Decreasing Judgement & Growing Self-Compassion

“...research tells us that we judge people in areas where we're vulnerable to shame, especially picking folks who are doing worse than we're doing. If I feel good about my parenting, I have no interest in judging other people's choices. If I feel good about my body, I don't go around making fun of other people's weight or appearance. We're hard on each other because we're using each other as a launching pad out of our own perceived shaming deficiency.” 

Brene Brown, Daring Greatly

Compassion means: to suffer with; offer understanding and kindness to others, rather than judging them harshly.

To have compassion for others, we must first have compassion for ourselves and continue to notice when we are judging ourselves in elusive and hidden ways. Practicing self-compassion helps us discover and overcome our self-defeating criticism and judgement.

Many people say that having compassion for ourselves means accepting ourselves just as we are with all our perceived flaws, but that has always been very hard for me to accept. There have always been things that I didn't want to accept about myself, so I like to look at it as accepting ourselves for where we are while we become who we want to be. We must accept where we are and not judge, reject, or speak unkindly to ourselves as this only tends to inhibit our growth. When we use harsh judgement of ourselves, it carries beyond us and we judge others for the same things that drive our insecurities.

My self-criticism and negative self-talk has improved greatly; however, it will still manifest itself in new  and elusive ways. This makes it harder to recognize and takes some introspection to discover. I recently discovered that I put other people’s faces on judgement and criticism, so rather me seeing my own harsh judgement, I imagine someone else, usually someone I really respect, is saying the discouraging words to me. At first, I didn’t feel like I was judging myself, but it became apparent that it was only my judgement with someone else’s face to it. For example, a couple weeks ago I was mowing the lawn and I only had time to complete about half of it before I needed to get ready to leave. As I was mowing the thought of my husband making comments about how I might as well not have tried at all circled in my head over and over, but he wasn’t even there! I was associating my fear of the lack of perfection of doing something "half-assed or lazily" with his face so it was harder to identify that it was my own judgement. We have tricky, tricky minds!

This has happens in many scenarios, especially where I feel the most vulnerable or shameful or outside my comfort zone. One of my deepest areas of healing has been around people liking and accepting me, and I discovered that I was creating judgment in the middle of social interactions. I would identify a tiny, trivial reaction of the person I was interacting with and convince myself that they didn't like me. I was recently on a coaching call and as I was answering a question I caught myself thinking, “Wow, she must think I am a total waste of her time, an idiot and a loser.” It really caught me off guard that this was occurring in the middle of an interaction, but it was a total Aha moment. Talk about setting myself up for failure! No wonder I have been feeling so uneasy in social situations when that is my go to response.
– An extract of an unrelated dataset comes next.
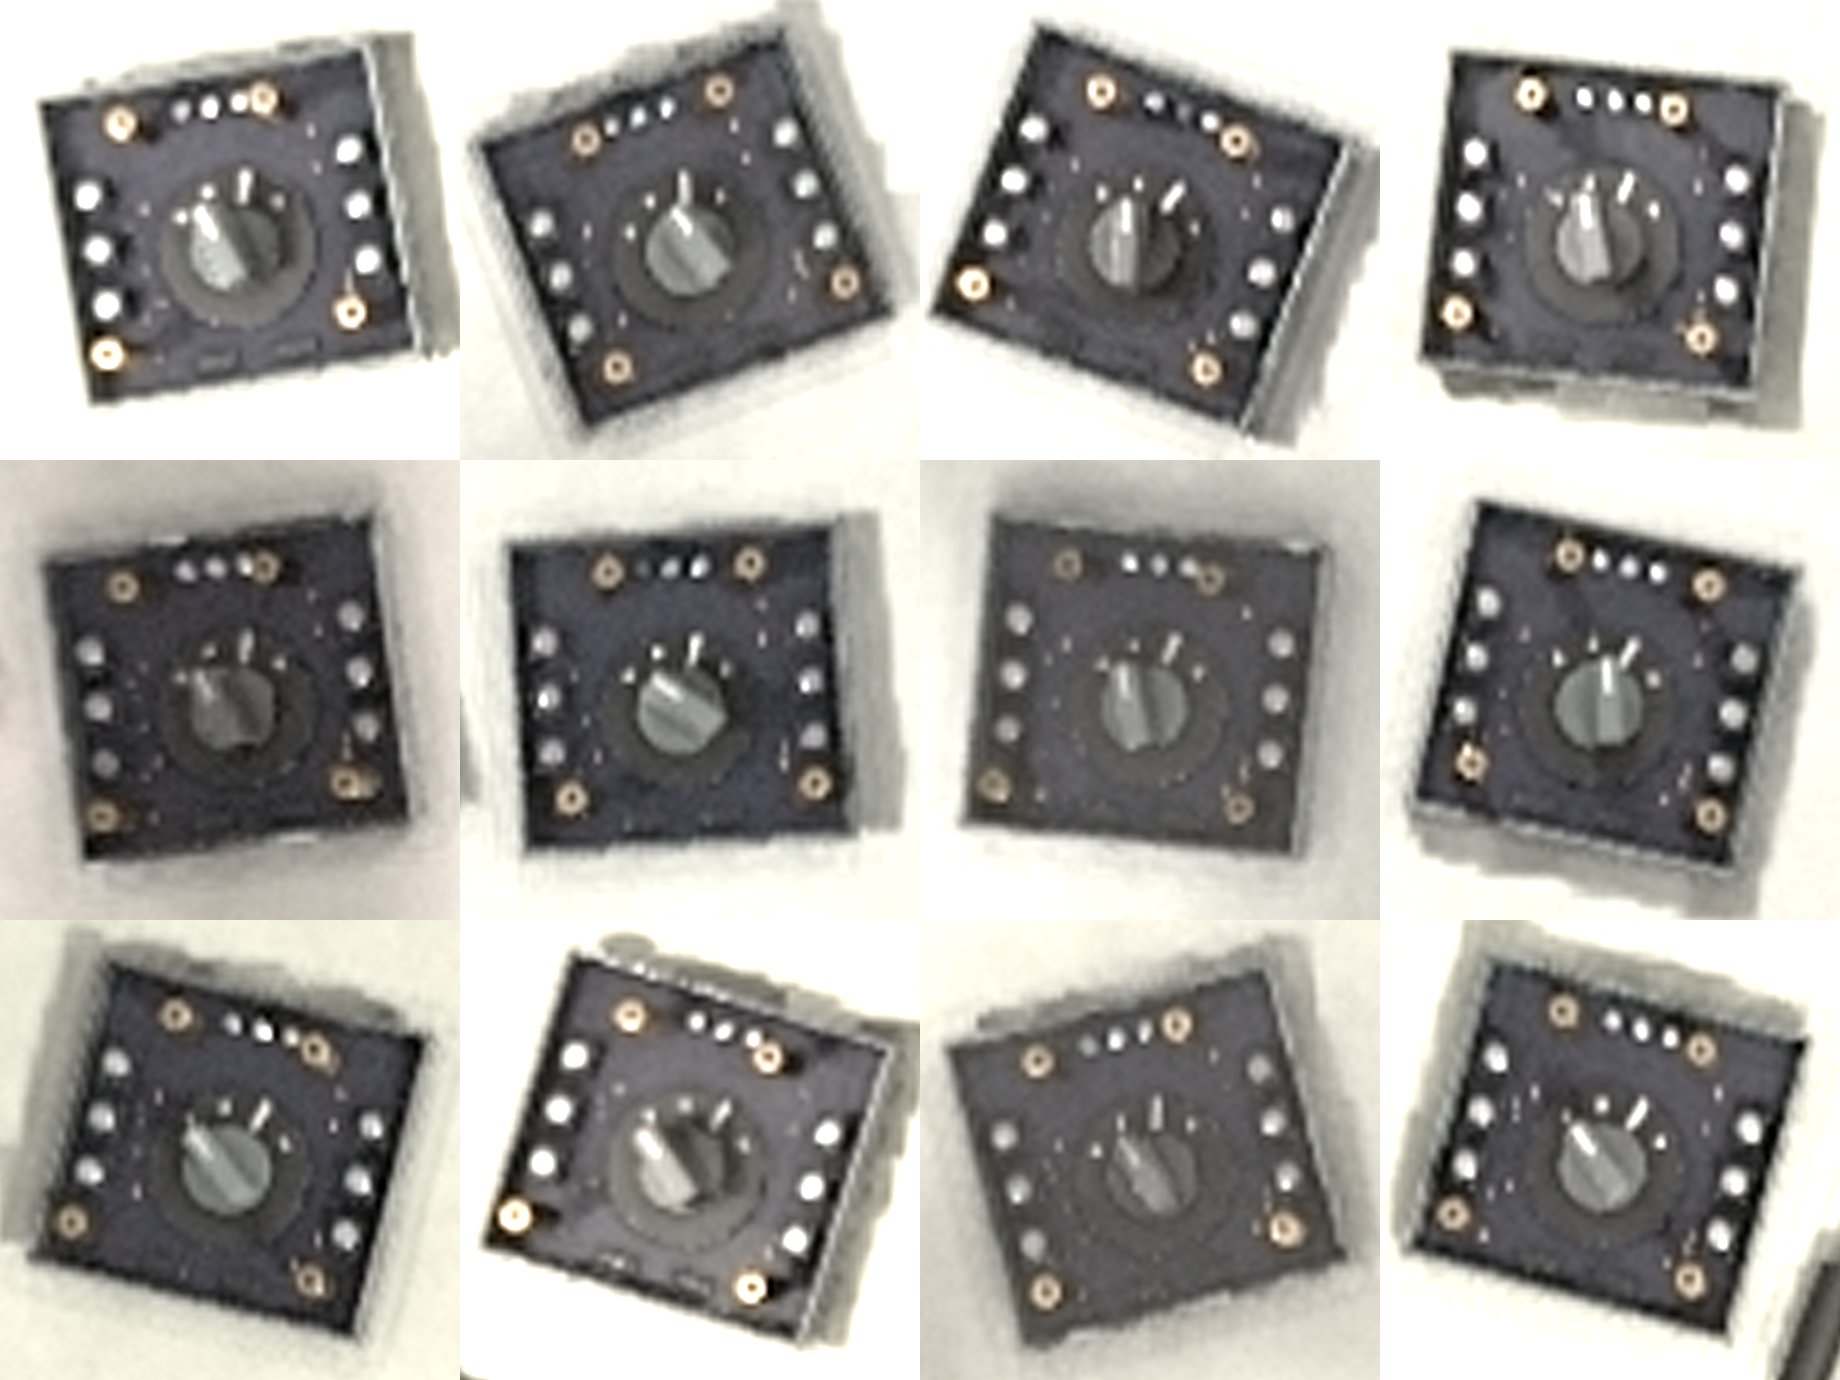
Once we begin to notice when and where we are using harsh judgement with ourselves, we can begin to change the behavior. We can practice more self-compassion by:

- When we are in the midst of a crisis or stuck in a loop of self-criticism or judgement, talk to yourself as you would lovingly to a child or your four year old self. 

- Ask yourself questions like

  • What do I need right now?
  • What do I feel right now?
  • What do I need to know about this situation?
  • What is causing me to judge myself in this situation?
  • How can I help myself heal from this fear or shame?
  • What can I do and say differently next time?

- It’s also important to feel and accept your feelings while going through crisis or self-criticism instead of pushing the uncomfortable emotions away. Recognize the thoughts for what they are: just words moving through your head, and instead feel the emotions, accept them, and let them move through you. You don't have to give those words in your head any power, and you can choose a new, more compassionate inner voice to listen to next time.

In her article on Psychology Today, Alison Abrams states, "...research has consistently shown a positive correlation between self-compassion and psychological well-being. People who have self-compassion also have greater social connectedness, emotional intelligence, happiness, and overall life satisfaction. Self-compassion has also been shown to correlate with less anxiety, depression, shame, and fear of failure."

When we have more compassion with ourselves, we have more compassion for the rest of the world as well.